L’eroe di Rigopiano: “Non scordo quei morti. La cura è salvare vite”
Con i suoi uomini attraversò la bufera e muri di neve per arrivare a Rigopiano, dove il 18 gennaio del 2017 quaranta persone furono travolte dalla furia di una valanga scatenata da un terremoto che fece crollare l’hotel in cui si trovavano.
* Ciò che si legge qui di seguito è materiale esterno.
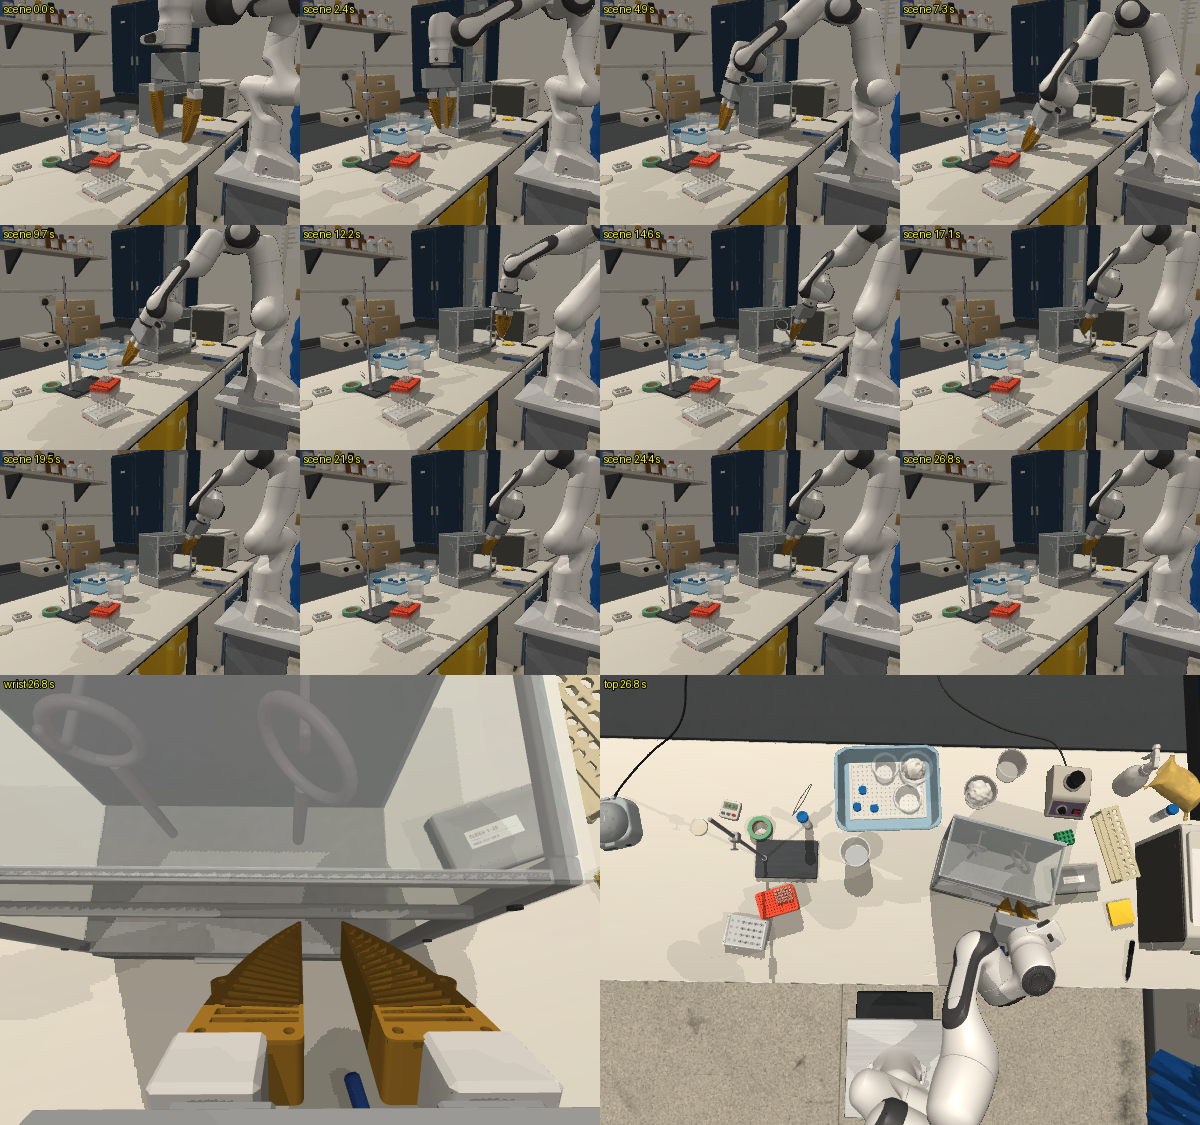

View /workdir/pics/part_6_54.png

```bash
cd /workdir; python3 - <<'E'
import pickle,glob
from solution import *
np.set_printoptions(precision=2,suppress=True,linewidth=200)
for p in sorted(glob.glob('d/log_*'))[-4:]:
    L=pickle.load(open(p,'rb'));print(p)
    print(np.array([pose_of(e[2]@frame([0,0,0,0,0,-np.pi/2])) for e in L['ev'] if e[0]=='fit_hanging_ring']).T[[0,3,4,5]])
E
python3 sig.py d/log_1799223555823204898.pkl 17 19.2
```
Solo undici di loro sopravvissero e furono salvati da chi per giorni lavorò per estrarli vivi. Lorenzo Gagliardi, comandante della stazione del soccorso alpino di Roccaraso, oggi continua a fare il proprio lavoro. È stato promosso maresciallo aiutante della Guardia di Finanza, corpo in cui lavora da trent’anni e ha un solo desiderio, che «tragedie di questo tipo possano non avvenire più».
I ricordi di quella notte sono ancora nitidi. «Certi momenti non li può dimenticare, perché ciò che accadde è stato un evento unico nel mio percorso lavorativo – racconta -. Ho lavorato su valanghe, su terremoti, ma mai avevo affrontato i due eventi insieme che provocano il crollo di una struttura. Eravamo stati allertati per un’altra valanga con una persona che è poi stata ritrovata morta su Campotosto e poi nel corso del viaggio dalla mia sala operativa fummo dirottati verso Rigopiano dove però non avevamo idea di cosa fosse successo». Intorno all’una di notte arrivarono lungo la strada dove una colonna di mezzi fermi era bloccata dietro a una turbina con neve altissima e tronchi a ostruire il passaggio. Non si passava. «Chiesi ai volontari del soccorso alpino – ricorda – se se la sentissero di andare su. Partimmo in 12, di cui 4 della Guardia di Finanza, dopo aver preso il materiale necessario. Camminammo per due ore e mezzo con una bufera e il rischio di valanghe, tenendoci a debita distanza l’uno dall’altro per consentire l’eventuale autosoccorso. Perché la montagna non ti avvisa se decide di far cadere altra neve». A illuminare il cammino solo le torce. Quando arrivarono si trovarono davanti una scena surreale e drammatica.
Il resto fa parte di una storia che tutti tristemente conoscono. Gagliardi e i suoi uomini non abbandonarono il campo fino a intervento concluso, lavorando in squadra con tutti i soccorritori. Per giorni si impegnarono per cercare di salvare la vita a quante più persone possibile. Con una serenità tipica di chi ha votato la propria vita ad aiutare gli altri, spiega: «Oggi continuo a essere a disposizione dell’utente. Fa parte del mio lavoro, per lo più mi occupo di soccorso in montagna, ma facciamo qualsiasi attività dove serve». E ammette che ha salvato altre vite. Come l’anno scorso a Capodanno, quando coi suoi uomini intervenne «per portare in salvo un uomo che per tre giorni era rimasto isolato in un rifugio». Ancora sotto la neve, ancora in mezzo alla bufera, di nuovo dopo ore di cammino. La sua gratificazione più grande è «quella di qualsiasi soccorritore: quando riesci a salvare vite umane e riportarle dai loro familiari». Paura? «Il rischio c’è sempre – spiega Gagliardi – e quando parto avviso sempre mia moglie. Ma ci addestriamo per questo, è il nostro compito. Certo, valutiamo il rischio, non andiamo sprovveduti. Ma il caso lo devi accettare. Perché poi la parte più bella, come a Rigopiano, è quando vedi un bambino che esce dalle macerie e ti sorride». Il finanziere alle commemorazioni ha incontrato le famiglie dei superstiti o di chi ha lasciato la vita a Rigopiano. «Ancora – dice – qualcuno ci ringrazia. Rimpianti? So che ho fatto tutto il possibile, ma spero che in futuro cose così non accadano più».